CONTRIBUTORS TO SEX ADDICTION DEVELOPMENT

Addiction can be understood as a substitute for affect and emotion regulation. Emotional dysregulation may begin in early childhood with a development of insecure child-parent attachment bonds. An infant’s survival and sound development depends on secure love and save attachment to their parents, or primary carers. Absence, or disruption, of secure love and nurture may be substituted with other ‘feel good’ survival mechanisms in later life.

THE DEVELOPING BRAIN AND SEX ADDICTION

Brain development in humans is said to reach full maturity around the age of 25 years. (Research Prof Jay Giedd, National Institute Of Mental Health NIMH, USA). It is easy to understand that the immature brain of a child is not capable to process adult sexual concepts without negative consequences to their development.

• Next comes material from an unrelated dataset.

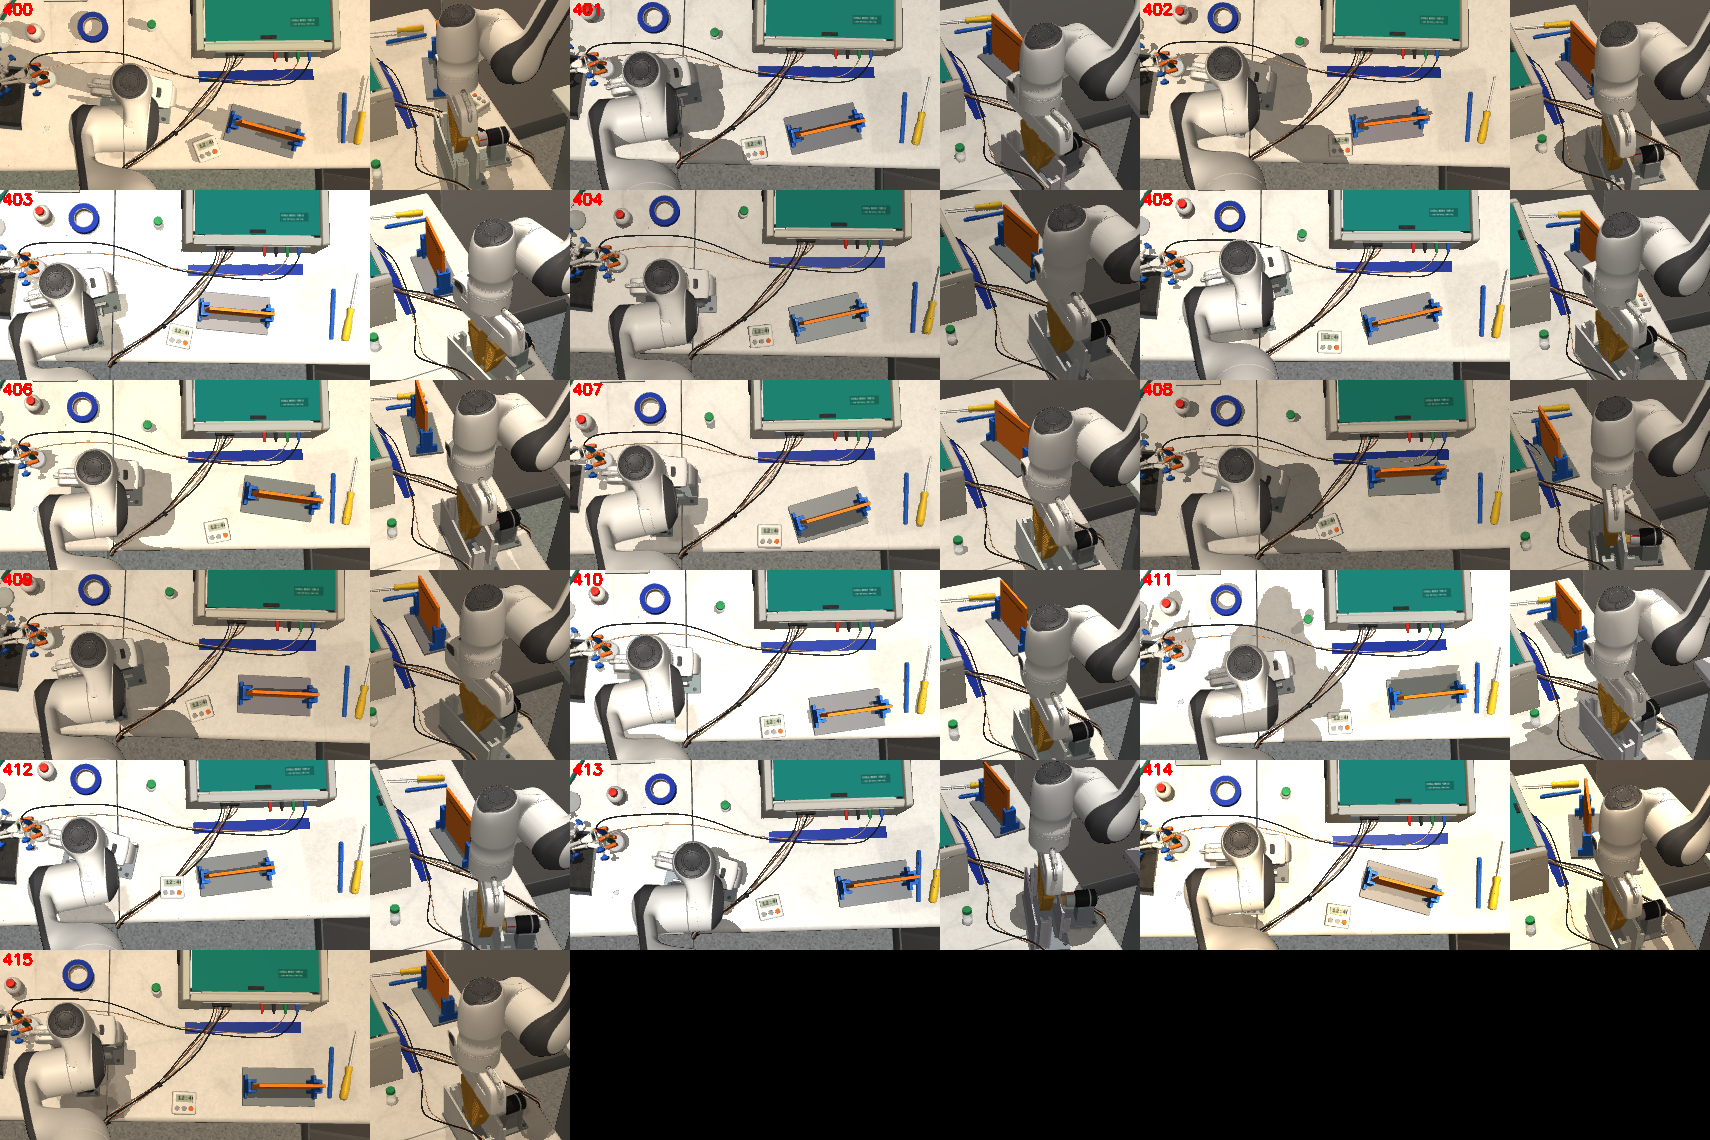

The mature executive part of the brain, the frontal lobes, put ‘brakes’ on impulses, estimates situations, and assesses a rational response to emotional stimuli. These systems are immature in childhood.

Children, who are exposed to pornography and/or to other aspects of adult sexuality, are unable to size up the situation correctly, and therefore cannot assess a rational emotional response.

As a result of either, a single event, or repeated and continued exposure to adult sexual concepts, including pornography, children are vulnerable to suffer damaging consequences to their emotional, psychological, and social development. Common manifestations in adulthood are evident in a lack of impulse control, expressions of inadequate sexual or social behaviours, low self esteem, difficulty trusting others, over-or-under attachment or avoidance of intimate relationships, love addiction, love avoidance, sex addiction.